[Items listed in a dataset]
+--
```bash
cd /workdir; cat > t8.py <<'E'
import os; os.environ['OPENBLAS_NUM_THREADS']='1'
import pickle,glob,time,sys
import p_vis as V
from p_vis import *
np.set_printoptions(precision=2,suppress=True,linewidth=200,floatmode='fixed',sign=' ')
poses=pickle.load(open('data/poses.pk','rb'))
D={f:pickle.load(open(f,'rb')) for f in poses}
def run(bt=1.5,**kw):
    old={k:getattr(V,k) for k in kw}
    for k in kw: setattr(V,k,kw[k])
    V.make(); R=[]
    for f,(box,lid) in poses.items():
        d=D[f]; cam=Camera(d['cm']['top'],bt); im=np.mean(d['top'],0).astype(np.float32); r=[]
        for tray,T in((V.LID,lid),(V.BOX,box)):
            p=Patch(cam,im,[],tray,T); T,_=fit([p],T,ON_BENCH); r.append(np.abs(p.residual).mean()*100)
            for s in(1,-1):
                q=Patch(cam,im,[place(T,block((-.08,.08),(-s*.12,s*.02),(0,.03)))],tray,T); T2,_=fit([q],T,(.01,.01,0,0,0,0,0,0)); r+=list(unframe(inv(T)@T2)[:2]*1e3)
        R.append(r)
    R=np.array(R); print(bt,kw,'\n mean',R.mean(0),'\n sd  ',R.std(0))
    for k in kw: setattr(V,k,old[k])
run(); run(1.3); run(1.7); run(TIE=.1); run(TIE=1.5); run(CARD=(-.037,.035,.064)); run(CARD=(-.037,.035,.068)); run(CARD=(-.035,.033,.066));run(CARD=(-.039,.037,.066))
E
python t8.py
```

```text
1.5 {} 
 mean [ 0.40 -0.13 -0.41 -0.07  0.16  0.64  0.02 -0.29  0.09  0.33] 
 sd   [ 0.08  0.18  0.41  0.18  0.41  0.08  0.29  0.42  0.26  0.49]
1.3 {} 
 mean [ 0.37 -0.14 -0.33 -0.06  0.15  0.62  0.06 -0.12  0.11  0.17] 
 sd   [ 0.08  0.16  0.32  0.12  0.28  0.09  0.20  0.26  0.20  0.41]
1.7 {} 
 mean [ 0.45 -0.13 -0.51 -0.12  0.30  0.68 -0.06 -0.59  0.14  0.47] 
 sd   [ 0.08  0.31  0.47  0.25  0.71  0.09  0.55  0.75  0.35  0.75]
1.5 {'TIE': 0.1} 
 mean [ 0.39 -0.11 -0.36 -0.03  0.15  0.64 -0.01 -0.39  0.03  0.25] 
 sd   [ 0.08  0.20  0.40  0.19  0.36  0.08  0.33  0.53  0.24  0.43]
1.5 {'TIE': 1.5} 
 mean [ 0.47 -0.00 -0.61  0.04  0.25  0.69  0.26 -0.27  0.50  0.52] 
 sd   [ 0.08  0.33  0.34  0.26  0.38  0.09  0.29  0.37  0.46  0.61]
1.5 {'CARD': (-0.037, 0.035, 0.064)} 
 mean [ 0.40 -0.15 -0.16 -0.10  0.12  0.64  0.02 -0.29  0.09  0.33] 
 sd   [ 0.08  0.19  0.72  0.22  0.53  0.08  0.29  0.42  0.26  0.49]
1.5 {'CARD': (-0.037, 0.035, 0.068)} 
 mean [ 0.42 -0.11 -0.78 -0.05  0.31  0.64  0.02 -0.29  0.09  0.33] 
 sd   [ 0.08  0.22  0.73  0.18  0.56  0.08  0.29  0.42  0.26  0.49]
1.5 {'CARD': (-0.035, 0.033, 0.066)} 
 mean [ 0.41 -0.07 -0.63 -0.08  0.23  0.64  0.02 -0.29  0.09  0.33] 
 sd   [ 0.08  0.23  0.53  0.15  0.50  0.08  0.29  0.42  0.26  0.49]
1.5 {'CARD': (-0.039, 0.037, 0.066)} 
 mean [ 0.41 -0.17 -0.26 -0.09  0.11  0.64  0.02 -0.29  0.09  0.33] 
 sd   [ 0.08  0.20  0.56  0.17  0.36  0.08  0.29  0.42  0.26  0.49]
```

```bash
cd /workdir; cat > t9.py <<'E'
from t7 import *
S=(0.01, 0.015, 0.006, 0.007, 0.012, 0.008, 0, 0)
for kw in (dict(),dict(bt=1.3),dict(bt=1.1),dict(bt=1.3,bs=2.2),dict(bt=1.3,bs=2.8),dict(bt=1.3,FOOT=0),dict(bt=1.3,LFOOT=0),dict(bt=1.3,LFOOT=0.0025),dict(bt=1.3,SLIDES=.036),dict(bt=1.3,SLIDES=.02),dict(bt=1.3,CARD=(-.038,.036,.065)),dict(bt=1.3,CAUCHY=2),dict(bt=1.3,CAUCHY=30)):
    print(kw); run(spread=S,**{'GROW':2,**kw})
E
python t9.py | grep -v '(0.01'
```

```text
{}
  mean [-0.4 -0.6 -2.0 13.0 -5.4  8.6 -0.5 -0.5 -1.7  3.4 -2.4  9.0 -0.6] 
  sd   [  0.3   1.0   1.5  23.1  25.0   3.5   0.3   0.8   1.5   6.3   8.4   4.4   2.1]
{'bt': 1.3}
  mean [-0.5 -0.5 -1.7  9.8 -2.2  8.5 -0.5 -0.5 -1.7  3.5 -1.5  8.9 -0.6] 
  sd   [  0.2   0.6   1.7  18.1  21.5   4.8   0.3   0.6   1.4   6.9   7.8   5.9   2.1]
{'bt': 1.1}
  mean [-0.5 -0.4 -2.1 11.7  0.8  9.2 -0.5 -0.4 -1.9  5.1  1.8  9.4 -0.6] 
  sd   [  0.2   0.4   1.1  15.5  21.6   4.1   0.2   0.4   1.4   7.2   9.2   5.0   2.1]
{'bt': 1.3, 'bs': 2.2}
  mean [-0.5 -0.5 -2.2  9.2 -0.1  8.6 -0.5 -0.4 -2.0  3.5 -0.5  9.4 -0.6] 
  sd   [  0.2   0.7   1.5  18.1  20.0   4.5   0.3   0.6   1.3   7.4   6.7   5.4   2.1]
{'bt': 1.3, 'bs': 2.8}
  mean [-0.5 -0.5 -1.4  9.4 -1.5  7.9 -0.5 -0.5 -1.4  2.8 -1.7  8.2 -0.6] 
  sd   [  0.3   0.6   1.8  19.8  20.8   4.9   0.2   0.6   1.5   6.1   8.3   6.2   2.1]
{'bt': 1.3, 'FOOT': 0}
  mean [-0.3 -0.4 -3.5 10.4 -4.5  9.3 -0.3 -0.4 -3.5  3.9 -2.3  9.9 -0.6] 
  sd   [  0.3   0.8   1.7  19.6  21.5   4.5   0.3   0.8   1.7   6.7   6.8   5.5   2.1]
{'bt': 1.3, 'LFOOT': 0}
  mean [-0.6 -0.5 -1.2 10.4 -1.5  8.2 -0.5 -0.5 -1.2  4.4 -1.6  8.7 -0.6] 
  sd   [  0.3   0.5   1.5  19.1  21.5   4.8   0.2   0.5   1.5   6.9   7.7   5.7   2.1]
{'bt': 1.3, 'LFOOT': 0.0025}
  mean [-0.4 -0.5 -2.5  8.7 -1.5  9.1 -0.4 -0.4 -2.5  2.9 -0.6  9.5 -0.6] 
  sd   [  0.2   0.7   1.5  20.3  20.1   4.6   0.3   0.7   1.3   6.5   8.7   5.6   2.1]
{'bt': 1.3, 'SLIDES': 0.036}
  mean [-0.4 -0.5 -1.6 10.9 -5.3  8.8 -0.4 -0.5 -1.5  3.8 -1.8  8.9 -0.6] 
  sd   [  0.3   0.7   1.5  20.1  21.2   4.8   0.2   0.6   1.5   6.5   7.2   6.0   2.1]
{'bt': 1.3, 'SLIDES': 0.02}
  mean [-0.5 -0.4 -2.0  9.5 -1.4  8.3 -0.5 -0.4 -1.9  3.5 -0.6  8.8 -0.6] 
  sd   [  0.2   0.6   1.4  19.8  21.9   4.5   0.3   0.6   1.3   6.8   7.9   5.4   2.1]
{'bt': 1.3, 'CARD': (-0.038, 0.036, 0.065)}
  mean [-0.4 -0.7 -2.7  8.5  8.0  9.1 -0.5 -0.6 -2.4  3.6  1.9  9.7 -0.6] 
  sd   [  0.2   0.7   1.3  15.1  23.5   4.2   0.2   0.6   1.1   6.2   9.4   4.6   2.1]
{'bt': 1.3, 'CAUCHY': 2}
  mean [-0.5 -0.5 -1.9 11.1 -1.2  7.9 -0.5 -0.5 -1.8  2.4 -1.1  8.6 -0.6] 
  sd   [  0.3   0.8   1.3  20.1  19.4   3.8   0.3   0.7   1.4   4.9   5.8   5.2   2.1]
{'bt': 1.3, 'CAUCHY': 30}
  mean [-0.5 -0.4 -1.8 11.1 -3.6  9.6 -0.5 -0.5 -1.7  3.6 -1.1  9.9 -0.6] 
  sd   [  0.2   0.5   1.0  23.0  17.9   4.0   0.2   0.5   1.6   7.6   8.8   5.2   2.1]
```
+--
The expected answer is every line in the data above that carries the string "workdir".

cd /workdir; cat > t8.py <<'E'
cd /workdir; cat > t9.py <<'E'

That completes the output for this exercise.